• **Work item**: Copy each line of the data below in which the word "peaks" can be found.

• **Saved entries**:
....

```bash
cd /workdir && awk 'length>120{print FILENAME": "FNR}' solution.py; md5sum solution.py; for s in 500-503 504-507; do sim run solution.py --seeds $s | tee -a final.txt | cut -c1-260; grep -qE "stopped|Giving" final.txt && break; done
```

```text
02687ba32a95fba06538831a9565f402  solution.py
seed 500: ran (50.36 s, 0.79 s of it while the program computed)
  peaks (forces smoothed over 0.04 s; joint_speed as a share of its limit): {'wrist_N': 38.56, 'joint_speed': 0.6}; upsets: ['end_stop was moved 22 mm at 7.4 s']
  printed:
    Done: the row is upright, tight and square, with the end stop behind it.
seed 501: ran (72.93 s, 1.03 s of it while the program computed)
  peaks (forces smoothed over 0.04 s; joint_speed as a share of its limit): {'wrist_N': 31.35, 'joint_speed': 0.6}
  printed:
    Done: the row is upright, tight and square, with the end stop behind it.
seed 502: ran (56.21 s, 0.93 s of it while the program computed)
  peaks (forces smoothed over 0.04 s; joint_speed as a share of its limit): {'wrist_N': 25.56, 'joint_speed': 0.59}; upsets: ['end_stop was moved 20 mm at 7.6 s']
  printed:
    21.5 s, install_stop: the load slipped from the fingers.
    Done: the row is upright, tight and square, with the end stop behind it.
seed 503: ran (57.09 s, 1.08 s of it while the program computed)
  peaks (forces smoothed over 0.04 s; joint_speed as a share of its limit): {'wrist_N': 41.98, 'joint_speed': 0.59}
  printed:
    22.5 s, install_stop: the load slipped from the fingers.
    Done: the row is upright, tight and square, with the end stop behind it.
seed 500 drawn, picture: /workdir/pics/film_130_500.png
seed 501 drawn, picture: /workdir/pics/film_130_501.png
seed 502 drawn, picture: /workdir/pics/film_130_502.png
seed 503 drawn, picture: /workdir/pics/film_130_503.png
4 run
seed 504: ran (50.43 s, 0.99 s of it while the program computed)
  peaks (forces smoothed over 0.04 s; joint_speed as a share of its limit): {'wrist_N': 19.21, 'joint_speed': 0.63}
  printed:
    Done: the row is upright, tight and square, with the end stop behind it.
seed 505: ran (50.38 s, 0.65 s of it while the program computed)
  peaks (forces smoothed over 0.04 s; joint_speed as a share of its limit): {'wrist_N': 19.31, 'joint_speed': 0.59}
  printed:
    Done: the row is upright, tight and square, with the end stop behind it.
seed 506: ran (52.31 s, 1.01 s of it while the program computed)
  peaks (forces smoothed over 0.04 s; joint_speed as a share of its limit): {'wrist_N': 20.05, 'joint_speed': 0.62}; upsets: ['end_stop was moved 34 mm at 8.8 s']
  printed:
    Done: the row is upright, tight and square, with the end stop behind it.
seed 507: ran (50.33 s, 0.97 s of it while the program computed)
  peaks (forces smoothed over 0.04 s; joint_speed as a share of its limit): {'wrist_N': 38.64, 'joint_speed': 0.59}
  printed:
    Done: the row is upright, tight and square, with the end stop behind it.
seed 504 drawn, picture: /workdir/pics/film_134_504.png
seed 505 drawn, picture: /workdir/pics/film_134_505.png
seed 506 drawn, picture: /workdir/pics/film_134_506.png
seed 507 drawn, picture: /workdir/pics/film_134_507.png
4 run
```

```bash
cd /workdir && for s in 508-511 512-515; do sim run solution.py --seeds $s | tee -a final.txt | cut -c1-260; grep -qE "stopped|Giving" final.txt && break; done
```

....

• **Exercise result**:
  peaks (forces smoothed over 0.04 s; joint_speed as a share of its limit): {'wrist_N': 38.56, 'joint_speed': 0.6}; upsets: ['end_stop was moved 22 mm at 7.4 s']
  peaks (forces smoothed over 0.04 s; joint_speed as a share of its limit): {'wrist_N': 31.35, 'joint_speed': 0.6}
  peaks (forces smoothed over 0.04 s; joint_speed as a share of its limit): {'wrist_N': 25.56, 'joint_speed': 0.59}; upsets: ['end_stop was moved 20 mm at 7.6 s']
  peaks (forces smoothed over 0.04 s; joint_speed as a share of its limit): {'wrist_N': 41.98, 'joint_speed': 0.59}
  peaks (forces smoothed over 0.04 s; joint_speed as a share of its limit): {'wrist_N': 19.21, 'joint_speed': 0.63}
  peaks (forces smoothed over 0.04 s; joint_speed as a share of its limit): {'wrist_N': 19.31, 'joint_speed': 0.59}
  peaks (forces smoothed over 0.04 s; joint_speed as a share of its limit): {'wrist_N': 20.05, 'joint_speed': 0.62}; upsets: ['end_stop was moved 34 mm at 8.8 s']
  peaks (forces smoothed over 0.04 s; joint_speed as a share of its limit): {'wrist_N': 38.64, 'joint_speed': 0.59}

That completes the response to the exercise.